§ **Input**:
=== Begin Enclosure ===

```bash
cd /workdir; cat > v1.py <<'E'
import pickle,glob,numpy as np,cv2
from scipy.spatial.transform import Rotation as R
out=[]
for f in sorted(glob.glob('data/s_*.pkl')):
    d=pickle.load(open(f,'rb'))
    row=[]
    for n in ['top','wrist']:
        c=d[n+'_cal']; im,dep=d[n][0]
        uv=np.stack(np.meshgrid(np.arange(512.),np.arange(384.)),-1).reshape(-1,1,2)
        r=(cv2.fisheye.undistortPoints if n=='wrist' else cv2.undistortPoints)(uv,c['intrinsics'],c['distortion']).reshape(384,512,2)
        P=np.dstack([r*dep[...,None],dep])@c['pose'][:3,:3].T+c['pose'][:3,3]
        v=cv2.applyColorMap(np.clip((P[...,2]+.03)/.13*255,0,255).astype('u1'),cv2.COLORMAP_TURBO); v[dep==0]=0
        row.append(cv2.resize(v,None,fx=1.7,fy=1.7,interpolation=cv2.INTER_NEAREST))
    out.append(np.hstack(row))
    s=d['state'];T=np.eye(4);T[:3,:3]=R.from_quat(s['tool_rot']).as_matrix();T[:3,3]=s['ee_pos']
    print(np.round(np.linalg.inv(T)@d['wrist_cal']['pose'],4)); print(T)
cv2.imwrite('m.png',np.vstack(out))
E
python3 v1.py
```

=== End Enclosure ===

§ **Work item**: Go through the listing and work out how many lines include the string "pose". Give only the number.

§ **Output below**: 2